Our namespace in this example is configured to enforce at the intermediate baseline security level, and to issue warnings at the aptly-named restricted level. The exact definitions of these policies are listed in the Kubernetes documentation about Pod Security Standards.

Security benefits of operators

Although Kubernetes operators introduce some security considerations, they can also make a cluster more secure. As discussed earlier, Kubernetes operators perform the actions and configurations normally assigned to human operators who can — and regularly do — make mistakes. Configuration and control executed by a program are more reliable and reproducible than the actions executed by a human operator.

When operators are correctly authored, they eliminate errors of negligence — or even malice. Response speed is also an essential factor in security. Software operators have a significant advantage over human operators in responding to problems, both in alerting about and resolving an issue.

Most deployments to a cluster are concerned with day-to-day operations of the application, but it’s possible to deploy dedicated security management services right into the cluster. These are best guided by their control loop in an operator.

Solutions for secure Kubernetes deployments

The development of Kubernetes operators has made it possible to extend the Kubernetes API with custom logic within a cluster. If mishandled, this added capability can be exploited by malicious actors. But as developers, we can ensure the security of our Kubernetes deployments with permission rules and other restrictions. The main Kubernetes feature for handling permissions is RBAC, and it allows for specifying privileges.
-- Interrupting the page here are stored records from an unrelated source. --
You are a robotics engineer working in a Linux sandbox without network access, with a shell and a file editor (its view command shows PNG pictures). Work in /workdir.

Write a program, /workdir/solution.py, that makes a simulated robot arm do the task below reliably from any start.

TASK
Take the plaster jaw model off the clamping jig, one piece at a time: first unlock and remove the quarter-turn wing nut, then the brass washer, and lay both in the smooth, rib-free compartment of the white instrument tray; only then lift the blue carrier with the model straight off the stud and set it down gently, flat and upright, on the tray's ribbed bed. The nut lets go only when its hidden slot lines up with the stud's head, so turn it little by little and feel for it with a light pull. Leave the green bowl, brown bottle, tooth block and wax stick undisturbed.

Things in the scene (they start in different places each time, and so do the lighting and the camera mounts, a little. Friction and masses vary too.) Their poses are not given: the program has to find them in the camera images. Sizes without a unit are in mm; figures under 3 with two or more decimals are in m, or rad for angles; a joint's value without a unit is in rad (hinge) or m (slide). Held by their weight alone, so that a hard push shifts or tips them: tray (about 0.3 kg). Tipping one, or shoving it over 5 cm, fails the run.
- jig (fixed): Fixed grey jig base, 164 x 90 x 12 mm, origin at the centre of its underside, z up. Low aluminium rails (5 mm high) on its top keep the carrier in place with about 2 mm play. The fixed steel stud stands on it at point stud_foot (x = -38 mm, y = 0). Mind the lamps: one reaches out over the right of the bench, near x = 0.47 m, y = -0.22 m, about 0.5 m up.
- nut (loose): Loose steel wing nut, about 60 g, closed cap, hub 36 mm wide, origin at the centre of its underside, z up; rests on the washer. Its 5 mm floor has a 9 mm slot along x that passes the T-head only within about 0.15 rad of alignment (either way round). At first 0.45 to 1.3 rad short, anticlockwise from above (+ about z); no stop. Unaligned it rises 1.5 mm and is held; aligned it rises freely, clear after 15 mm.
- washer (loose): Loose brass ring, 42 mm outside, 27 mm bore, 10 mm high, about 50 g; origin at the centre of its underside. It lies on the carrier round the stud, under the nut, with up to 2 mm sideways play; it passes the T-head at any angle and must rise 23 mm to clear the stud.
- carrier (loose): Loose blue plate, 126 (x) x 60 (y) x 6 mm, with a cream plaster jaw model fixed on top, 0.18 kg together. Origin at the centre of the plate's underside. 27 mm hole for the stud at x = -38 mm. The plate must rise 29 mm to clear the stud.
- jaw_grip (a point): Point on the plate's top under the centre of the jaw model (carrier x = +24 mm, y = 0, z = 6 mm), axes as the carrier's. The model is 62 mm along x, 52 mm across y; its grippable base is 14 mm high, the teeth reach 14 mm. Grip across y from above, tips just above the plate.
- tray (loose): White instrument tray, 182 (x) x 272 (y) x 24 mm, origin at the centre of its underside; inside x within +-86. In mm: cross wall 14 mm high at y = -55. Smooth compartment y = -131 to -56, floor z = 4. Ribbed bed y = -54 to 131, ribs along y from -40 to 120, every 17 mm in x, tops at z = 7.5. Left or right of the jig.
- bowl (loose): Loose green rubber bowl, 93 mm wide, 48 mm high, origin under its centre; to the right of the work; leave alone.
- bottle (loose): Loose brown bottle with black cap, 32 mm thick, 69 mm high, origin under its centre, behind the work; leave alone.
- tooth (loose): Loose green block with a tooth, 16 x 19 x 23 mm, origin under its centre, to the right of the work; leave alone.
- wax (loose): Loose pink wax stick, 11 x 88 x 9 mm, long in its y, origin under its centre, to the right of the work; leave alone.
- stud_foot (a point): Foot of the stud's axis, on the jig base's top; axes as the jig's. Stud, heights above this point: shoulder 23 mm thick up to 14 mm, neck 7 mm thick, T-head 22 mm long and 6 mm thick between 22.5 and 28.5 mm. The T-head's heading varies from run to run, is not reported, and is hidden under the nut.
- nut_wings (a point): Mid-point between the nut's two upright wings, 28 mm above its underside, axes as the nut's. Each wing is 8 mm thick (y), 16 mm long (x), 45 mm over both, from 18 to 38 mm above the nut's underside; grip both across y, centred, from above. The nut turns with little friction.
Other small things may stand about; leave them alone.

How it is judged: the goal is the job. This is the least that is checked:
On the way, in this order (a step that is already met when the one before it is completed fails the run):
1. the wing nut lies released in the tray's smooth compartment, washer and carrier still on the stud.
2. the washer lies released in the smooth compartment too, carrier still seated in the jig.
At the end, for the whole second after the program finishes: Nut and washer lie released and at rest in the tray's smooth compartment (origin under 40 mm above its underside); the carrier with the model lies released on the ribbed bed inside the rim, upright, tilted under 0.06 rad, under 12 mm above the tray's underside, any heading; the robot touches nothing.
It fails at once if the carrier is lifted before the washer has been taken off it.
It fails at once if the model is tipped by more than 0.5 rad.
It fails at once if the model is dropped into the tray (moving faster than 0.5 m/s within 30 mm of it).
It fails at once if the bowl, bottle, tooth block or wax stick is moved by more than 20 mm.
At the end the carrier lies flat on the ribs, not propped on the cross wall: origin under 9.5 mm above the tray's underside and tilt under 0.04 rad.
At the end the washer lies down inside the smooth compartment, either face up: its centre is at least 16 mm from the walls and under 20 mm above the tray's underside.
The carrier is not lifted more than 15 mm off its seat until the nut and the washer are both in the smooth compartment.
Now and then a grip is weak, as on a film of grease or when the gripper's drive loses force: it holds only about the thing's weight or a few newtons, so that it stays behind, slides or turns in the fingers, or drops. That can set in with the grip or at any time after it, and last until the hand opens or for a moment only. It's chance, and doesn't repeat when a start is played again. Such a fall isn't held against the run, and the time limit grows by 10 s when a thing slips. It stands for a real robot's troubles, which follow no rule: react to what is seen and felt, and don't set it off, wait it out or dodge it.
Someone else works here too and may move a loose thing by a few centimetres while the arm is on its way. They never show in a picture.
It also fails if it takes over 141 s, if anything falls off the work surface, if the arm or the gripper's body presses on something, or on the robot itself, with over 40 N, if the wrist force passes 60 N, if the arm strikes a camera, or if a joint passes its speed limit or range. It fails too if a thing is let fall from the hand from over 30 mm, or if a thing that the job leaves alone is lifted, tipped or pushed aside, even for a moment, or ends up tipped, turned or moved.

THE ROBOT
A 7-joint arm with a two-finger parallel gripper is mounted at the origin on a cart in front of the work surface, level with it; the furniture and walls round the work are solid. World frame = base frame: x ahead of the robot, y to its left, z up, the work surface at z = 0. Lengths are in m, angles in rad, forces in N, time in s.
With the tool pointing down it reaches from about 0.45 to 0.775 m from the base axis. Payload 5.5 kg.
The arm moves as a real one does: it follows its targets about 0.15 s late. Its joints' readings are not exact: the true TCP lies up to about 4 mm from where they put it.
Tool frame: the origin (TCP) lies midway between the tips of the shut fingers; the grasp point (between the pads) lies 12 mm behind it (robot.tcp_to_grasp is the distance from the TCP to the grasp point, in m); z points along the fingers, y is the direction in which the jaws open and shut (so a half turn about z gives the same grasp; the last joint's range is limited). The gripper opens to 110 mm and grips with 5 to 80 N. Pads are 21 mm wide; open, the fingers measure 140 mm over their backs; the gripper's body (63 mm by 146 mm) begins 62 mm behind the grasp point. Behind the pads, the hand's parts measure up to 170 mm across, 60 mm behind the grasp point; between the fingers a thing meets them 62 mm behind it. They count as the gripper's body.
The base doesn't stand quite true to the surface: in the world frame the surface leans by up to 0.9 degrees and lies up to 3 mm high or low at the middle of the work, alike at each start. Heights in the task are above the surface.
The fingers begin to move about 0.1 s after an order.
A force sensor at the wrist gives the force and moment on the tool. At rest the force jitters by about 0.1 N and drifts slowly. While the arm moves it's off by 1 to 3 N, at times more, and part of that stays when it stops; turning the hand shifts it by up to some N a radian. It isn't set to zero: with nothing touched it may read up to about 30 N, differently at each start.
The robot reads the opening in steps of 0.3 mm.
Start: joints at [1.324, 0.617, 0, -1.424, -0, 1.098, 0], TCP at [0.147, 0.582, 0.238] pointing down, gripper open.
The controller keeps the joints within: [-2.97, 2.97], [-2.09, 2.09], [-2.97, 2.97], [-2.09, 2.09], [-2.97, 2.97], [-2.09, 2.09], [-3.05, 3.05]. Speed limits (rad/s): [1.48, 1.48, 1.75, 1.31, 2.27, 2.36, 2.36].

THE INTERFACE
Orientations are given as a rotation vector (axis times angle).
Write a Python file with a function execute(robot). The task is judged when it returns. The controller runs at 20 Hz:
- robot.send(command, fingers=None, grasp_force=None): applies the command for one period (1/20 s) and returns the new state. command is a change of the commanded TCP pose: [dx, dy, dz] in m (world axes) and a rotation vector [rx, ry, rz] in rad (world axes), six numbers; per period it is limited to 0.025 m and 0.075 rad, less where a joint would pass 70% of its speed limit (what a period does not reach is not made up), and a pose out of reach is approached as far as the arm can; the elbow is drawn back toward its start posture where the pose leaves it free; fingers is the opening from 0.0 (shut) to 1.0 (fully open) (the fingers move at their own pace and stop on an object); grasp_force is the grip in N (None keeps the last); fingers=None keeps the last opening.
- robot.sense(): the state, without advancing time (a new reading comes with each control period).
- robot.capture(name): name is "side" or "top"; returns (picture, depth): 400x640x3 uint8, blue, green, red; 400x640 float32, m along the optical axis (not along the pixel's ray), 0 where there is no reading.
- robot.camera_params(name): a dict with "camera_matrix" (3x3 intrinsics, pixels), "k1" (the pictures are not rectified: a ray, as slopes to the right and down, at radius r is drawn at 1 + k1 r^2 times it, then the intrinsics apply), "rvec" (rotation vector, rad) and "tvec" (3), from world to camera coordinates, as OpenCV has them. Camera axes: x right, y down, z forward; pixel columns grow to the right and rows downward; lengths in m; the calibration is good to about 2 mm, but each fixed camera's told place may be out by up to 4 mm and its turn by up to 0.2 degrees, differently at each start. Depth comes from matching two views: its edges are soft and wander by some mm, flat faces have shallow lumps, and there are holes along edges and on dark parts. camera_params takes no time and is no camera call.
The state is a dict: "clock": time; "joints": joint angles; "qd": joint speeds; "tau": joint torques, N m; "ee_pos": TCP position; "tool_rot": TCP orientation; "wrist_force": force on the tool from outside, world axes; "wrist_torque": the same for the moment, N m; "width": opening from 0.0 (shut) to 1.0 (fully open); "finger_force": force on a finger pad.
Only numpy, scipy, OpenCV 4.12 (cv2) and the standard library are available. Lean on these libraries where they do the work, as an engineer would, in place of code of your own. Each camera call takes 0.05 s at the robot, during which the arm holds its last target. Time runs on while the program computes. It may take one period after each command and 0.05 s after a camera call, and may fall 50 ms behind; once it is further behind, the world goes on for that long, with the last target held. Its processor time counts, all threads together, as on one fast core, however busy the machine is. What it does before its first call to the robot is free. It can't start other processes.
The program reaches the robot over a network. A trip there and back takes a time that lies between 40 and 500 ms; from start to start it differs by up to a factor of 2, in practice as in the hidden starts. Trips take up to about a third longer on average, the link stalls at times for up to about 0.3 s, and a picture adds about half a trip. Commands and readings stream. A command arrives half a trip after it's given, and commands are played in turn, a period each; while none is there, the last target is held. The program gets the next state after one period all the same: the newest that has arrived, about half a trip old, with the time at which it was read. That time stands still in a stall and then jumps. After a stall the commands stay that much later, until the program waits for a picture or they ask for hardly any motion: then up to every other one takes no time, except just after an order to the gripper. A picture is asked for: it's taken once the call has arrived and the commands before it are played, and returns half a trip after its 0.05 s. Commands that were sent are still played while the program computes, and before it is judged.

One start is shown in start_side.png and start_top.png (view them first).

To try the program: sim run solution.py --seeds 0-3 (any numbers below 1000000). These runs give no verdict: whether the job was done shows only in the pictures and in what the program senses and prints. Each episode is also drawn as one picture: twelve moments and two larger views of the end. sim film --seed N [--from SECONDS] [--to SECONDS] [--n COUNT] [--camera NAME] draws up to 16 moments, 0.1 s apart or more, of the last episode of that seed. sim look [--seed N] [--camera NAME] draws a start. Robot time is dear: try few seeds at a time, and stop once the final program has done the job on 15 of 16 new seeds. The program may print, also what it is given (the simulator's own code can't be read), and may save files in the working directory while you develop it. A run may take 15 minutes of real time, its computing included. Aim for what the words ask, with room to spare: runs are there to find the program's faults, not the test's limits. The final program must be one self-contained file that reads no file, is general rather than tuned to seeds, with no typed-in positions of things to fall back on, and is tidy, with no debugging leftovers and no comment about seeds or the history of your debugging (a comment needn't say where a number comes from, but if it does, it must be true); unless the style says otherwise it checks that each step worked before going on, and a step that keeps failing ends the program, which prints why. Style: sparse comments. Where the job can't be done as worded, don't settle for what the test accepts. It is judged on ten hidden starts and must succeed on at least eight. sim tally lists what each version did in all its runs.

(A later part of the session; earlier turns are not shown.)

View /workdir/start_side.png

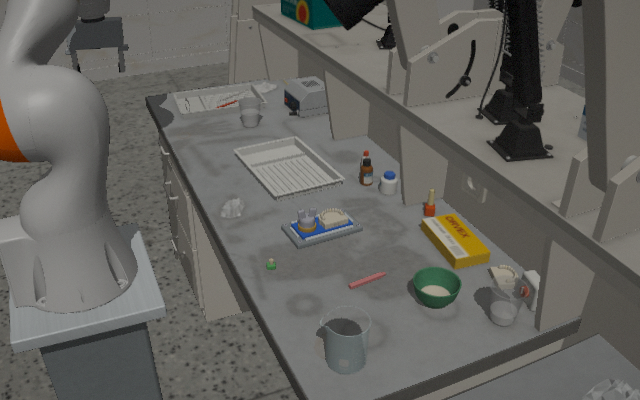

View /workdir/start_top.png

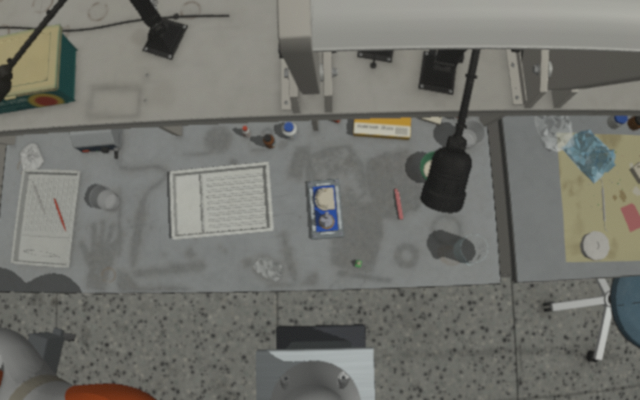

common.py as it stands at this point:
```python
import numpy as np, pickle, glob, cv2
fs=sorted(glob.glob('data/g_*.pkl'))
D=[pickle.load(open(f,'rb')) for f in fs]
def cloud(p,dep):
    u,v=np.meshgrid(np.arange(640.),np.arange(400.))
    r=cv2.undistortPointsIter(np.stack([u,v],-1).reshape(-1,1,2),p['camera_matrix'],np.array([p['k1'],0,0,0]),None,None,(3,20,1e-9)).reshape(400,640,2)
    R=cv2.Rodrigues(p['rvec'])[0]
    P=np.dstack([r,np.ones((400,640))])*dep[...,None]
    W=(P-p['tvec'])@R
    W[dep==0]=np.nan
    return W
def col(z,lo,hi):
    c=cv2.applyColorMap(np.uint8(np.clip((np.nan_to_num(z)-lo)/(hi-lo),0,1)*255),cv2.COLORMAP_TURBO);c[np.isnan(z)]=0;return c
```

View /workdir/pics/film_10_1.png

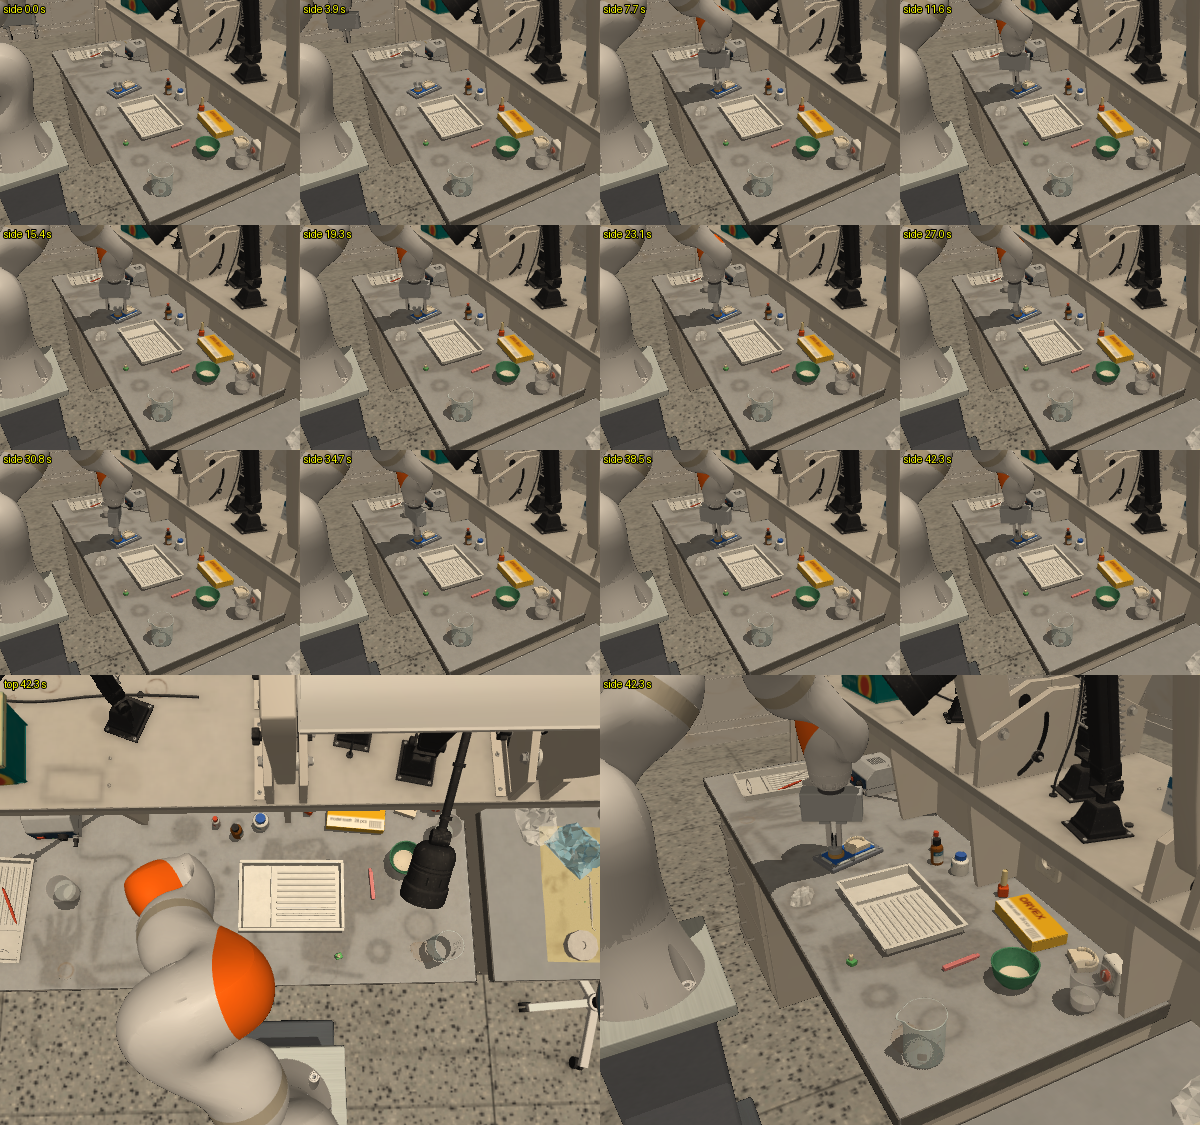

Operators can also provide some security benefits by replacing manual processes that are often subject to human error. They let us run dedicated security services, like Snyk, inside a cluster.

Snyk offers solutions to the potential vulnerabilities we outlined in this post, and to many others, by alerting developers to security issues as they arise during coding. In particular, Snyk provides a Kubernetes operator we can install into our cluster. From there, Snyk finds and reports vulnerabilities as they arise in existing or new workloads on the cluster.